Rosal, we preliminarily
note, does not, as it should not, always
require direct proof of tampering; even
if the protestant has shown compliance with legal requirements for the
preservation of ballots, the burden of evidence that shifts to the prostestee
is not confined to proof of actual
tampering, but extends to its likelihood. This cannot but be a reasonable rule, since ballot
tampering and ballot substitution are not acts done openly and without
precaution for stealth; they are done clandestinely, and to require direct proof
of actual tampering almost amounts to a requirement to do the impossible. Direct proof of actual tampering is therefore
not the only acceptable evidence that negates the reliability of the ballots subjected
to revision; other relevant considerations should be taken into account, most
especially those resulting from the examination of physical evidence.

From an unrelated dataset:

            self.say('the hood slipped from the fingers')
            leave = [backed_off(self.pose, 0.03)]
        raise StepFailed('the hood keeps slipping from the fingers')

By
adopting the direct proof approach in the present case, the COMELEC did not look at all the relevant considerations in ruling
on the case.
For emphasis and ease of reference,
we summarize COMELEC’s reasons for relying on the results of the revision of ballots:
a. The RTC issued precautionary orders
and allowed the parties, if they so desired, to witness the delivery and
transfer of the custody of the ballots from the Municipal Treasurer’s Office to
the RTC.
b. The ballot boxes were found in no
other place than their designated place of storage.
c. There was substantial compliance with the statutory safety measures to
prevent reasonable opportunity for tampering; this conclusion is based on the
Revision Reports showing the condition of the ballot boxes in the individual
precincts when the ballot boxes were opened for revision.
In comparison, COMELEC rejected Varias’
claimed tampering on the following reasoning:
a. The irregular manner in which the
envelopes containing the ballots were torn suggests that this incident occurred
when the envelopes were inserted in the ballot boxes.
b. As regards the broken inner metal
seal of Precinct 102A, the Report of the Revision Committee shows that the
outer metal seal and the COMELEC padlocks were attached and intact at the time
the ballot box was opened.
c.
All the ballots in Precincts 87A,
90A/B, 92A and 102A contain all the hidden security features. They are not
therefore spurious.
d.
“On the findings of the NBI
Questioned Documents Division, the same should be the proper subject of
appreciation. The fact that the name “Peñano”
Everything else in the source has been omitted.